Friday, July 11, 2014

I love Fort Payne and DeKalb County by John Dersham




Okay, so I am not from here and it took a good chunk of my life to get here. The truth is I had never visited the state of Alabama other than to pass through it until Eastman Kodak offered me a great promotion to become the General Manager of an Eastman Kodak division in Birmingham. By that time Kodak had moved my wife, kids and I several times including Nashville TN, Philadelphia PA and Hattiesburg MS. Kyle (my wife) and I had already lived a number of places in our lives prior to Kodak. For me, it included Mifflinburg PA, Cincinnati OH, New York City, Columbia MO and Nashville where my nearly 30 year career at Kodak began. For Kyle she was from Overland Park Kansas a suburb of Kansas City and had moved to Shelbyville IN near Indianapolis. Our journeys brought us together 37 years ago in Nashville via a mutual friend. So now, you might wonder what this history has to do with anything related to tourism which is my typical subject of my weekly column. The truth is it is all about tourism. Kyle and I moved to Fort Payne because while living in Birmingham-Hoover, we like many other people from the Birmingham area, became tourists visiting DeKalb County. Our kids were grown and had both moved to Nashville at that time. We started coming up here on weekends doing many of the exact same things our typical leisure tourist do; camping, hiking, visiting the parks, eating, shopping for art…and most of all relaxing and enjoying what we considered the most beautiful part of Alabama. It was quieter than the rush we had lived in most of our lives, less traffic, more scenery and it served as the ideal get-a-way for us. As time went on Kodak began the struggle to keep their 120 year business model alive. Even though Kodak invented Digital Photography they could not find a way to make it profitable. Film, processing, photographic paper and chemicals were where the profit was and it was declining quickly. The company started laying off employees and closing offices and divisions and that happened in Birmingham. I stayed with the company with a small office in Homewood. At that time I was responsible for much of the southeastern states in Kodak Retail Sales & Service and they did not care where we lived as long as it was in my region. We decided to sell our house in Hoover and move to PARADISE. Kyle loved horses and I loved land so we both wanted acreage.  Before you knew it we were living in DeKalb County and loving it.

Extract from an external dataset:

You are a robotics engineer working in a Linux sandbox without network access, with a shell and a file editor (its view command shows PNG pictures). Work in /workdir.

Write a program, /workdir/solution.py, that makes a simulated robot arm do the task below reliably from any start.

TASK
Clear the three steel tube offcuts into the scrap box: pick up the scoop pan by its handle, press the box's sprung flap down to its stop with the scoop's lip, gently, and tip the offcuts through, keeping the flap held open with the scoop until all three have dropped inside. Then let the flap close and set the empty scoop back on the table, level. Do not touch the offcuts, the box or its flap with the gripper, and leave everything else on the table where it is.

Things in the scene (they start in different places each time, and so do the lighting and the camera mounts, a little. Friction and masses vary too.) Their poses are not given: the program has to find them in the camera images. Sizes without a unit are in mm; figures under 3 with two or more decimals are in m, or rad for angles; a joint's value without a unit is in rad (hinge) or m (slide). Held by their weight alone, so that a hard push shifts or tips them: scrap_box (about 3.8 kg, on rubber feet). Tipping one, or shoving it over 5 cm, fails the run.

Tourists feel the same way about our area as I did as a tourist. We have become a location many people retire to or say they want to. Our visitors come back over and over because we are the exact weekend get-a-way they desire or we are their chosen vacation spot. Many of you have lived here all of your life and maybe you do not think about this area the way I do. My love for DeKalb comes via the choice of picking this as a place we wanted to live. Our prior moves were chosen by our parents or by Kodak. This was Kyle’s and my first move we have ever made in our marriage that was a destination we picked.